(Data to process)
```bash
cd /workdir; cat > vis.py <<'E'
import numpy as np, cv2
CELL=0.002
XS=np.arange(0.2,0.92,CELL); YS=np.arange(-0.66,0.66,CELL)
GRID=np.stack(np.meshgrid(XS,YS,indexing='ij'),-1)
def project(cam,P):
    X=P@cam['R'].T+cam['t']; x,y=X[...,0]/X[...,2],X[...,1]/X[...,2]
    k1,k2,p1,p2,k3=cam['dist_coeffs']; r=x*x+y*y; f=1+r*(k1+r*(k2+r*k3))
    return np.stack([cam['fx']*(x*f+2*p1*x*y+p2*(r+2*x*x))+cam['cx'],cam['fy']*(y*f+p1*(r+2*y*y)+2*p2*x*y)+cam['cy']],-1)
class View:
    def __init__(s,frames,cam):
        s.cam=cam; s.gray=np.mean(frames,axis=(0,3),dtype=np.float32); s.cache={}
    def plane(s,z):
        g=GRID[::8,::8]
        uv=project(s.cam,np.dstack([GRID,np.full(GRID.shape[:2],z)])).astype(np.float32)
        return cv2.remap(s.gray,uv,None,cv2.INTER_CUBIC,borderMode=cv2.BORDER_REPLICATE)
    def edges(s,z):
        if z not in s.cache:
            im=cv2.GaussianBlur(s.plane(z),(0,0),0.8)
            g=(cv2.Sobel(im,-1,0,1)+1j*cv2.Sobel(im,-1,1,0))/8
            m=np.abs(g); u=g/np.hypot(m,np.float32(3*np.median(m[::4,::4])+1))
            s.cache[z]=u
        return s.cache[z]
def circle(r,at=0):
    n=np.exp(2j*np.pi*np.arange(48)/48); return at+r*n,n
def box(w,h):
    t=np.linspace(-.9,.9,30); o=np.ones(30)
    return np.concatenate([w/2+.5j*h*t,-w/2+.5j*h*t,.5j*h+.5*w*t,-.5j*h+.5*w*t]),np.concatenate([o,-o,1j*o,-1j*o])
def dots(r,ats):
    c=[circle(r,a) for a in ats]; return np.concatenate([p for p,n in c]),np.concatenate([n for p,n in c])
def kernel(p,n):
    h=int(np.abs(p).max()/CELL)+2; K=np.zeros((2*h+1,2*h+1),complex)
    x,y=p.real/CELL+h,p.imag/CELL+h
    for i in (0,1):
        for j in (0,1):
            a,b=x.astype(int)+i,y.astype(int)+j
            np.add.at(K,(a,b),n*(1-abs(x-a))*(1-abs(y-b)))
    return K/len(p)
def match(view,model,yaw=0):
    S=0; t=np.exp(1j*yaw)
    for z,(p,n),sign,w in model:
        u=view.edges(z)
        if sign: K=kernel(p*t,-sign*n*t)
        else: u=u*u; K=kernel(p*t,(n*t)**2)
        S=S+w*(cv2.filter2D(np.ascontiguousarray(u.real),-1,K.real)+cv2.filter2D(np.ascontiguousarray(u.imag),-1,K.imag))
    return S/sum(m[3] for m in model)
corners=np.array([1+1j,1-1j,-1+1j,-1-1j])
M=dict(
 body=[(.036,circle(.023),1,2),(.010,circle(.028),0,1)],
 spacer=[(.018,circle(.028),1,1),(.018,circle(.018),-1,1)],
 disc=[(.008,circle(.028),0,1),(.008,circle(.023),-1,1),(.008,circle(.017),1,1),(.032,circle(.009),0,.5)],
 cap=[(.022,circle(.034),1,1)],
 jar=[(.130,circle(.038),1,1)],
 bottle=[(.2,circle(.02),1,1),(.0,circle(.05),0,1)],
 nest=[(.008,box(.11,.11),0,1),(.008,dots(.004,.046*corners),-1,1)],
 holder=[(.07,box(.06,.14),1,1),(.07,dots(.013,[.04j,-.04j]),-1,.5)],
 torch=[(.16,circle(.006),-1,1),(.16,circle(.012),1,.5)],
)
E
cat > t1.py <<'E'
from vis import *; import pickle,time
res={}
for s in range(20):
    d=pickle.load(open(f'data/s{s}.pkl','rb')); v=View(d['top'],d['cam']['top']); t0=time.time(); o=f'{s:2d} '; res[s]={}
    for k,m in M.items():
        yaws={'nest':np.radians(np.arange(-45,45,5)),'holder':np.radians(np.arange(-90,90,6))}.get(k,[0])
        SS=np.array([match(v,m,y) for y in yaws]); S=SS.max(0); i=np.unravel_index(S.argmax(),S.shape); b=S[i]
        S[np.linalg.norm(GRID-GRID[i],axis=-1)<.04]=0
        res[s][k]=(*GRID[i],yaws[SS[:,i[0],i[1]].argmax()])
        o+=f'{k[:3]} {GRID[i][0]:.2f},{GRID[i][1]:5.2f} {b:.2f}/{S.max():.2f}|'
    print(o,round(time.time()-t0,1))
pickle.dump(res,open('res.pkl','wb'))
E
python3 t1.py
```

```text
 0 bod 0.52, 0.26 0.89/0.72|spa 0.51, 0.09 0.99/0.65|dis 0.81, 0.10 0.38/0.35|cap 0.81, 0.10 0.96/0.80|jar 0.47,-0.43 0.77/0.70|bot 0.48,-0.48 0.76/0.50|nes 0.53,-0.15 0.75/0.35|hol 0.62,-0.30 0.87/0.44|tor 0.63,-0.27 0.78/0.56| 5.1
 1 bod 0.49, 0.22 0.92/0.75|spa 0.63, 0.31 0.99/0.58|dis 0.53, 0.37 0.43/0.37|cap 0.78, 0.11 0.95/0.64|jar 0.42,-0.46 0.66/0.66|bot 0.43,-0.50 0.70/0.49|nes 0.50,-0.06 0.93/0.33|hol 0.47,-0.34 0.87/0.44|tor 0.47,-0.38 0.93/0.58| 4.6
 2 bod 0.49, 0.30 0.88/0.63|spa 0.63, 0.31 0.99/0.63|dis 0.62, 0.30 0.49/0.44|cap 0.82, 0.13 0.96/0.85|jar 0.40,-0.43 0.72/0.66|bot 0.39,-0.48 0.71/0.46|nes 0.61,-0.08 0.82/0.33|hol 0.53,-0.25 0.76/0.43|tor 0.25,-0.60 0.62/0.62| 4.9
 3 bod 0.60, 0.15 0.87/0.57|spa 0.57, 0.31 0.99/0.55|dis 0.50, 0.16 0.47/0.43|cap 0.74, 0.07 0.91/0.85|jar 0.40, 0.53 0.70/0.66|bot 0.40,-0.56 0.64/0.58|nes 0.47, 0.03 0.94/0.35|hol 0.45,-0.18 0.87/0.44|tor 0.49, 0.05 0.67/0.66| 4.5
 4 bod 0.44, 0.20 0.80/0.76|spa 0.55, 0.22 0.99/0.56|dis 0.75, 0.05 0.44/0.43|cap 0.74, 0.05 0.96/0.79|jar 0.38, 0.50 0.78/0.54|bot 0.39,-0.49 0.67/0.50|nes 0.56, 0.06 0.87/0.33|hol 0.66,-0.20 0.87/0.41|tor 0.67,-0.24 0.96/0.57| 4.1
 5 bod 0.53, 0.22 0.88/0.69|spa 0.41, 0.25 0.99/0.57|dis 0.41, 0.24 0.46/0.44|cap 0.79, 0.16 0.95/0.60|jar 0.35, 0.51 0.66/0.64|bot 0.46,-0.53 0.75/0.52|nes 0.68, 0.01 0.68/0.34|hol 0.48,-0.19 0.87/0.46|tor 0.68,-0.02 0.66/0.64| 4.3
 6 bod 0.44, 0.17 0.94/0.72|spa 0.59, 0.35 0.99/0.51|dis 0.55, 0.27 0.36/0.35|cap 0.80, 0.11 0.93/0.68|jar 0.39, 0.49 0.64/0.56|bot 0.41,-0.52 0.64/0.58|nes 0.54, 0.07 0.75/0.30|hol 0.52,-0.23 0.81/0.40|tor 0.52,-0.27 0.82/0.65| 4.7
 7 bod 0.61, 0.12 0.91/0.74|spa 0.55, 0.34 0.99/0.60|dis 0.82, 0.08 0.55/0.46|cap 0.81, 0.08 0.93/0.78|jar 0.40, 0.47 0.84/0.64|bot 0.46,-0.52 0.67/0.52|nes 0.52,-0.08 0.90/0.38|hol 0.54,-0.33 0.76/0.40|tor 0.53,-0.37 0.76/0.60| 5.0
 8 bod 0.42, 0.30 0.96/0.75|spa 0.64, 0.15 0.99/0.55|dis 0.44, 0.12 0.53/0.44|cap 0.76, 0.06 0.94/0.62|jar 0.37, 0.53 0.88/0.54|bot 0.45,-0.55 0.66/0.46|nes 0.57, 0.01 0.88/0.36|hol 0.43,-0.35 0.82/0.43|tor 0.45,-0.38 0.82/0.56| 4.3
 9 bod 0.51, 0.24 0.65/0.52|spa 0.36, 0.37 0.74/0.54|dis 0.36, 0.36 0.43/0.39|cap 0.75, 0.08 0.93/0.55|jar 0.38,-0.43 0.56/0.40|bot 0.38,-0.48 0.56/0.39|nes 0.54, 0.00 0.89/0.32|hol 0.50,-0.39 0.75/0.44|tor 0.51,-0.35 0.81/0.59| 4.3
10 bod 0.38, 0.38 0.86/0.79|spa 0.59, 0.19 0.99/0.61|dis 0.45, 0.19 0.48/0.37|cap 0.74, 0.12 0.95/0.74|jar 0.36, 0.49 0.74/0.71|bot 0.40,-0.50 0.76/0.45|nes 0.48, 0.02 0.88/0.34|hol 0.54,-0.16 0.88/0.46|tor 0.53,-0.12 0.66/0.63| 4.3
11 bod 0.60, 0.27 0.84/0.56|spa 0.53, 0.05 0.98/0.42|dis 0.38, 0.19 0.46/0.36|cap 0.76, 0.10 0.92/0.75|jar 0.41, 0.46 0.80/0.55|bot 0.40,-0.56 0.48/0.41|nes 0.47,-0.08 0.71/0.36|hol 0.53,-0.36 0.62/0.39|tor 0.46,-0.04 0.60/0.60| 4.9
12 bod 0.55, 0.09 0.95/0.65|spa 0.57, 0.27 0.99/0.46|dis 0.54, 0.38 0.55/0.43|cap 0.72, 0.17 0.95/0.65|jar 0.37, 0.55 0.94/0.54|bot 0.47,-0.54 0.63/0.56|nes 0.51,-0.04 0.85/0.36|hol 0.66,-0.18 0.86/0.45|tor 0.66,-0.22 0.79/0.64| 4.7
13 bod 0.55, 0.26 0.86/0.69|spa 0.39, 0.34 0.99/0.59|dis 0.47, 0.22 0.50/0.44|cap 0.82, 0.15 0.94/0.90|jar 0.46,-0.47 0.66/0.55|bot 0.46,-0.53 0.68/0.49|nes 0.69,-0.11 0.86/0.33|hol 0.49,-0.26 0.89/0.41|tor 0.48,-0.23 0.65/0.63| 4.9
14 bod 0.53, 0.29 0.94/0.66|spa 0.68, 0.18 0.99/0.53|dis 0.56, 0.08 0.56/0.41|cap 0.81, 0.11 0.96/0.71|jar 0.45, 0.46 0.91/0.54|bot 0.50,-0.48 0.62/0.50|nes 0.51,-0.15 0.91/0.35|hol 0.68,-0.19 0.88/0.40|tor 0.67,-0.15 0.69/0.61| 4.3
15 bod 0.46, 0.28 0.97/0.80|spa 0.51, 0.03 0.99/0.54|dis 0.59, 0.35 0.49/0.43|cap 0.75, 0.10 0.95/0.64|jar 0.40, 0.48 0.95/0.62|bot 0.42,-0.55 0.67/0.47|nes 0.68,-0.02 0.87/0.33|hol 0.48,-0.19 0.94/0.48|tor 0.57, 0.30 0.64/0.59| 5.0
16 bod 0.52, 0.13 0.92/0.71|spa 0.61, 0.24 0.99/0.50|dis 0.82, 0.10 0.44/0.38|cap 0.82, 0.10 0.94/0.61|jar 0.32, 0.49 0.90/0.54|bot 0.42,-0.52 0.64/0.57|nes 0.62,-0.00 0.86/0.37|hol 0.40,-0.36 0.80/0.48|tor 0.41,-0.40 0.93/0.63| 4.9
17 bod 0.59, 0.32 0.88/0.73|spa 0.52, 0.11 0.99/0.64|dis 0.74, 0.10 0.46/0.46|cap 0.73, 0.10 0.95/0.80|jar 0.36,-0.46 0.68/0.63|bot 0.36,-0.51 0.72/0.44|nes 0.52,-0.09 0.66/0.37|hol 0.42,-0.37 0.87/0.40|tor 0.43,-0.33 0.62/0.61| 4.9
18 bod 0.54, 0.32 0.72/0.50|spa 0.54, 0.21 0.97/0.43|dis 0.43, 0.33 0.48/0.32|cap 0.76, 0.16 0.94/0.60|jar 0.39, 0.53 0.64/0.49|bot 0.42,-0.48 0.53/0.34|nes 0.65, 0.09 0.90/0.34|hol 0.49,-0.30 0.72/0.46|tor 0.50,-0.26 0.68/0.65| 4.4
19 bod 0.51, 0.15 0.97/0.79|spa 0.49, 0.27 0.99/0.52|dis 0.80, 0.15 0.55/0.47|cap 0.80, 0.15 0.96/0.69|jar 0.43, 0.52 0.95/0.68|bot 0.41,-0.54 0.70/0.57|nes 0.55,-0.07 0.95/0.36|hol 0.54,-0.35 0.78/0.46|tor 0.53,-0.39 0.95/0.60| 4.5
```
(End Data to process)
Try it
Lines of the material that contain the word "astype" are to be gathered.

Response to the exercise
        uv=project(s.cam,np.dstack([GRID,np.full(GRID.shape[:2],z)])).astype(np.float32)
            a,b=x.astype(int)+i,y.astype(int)+j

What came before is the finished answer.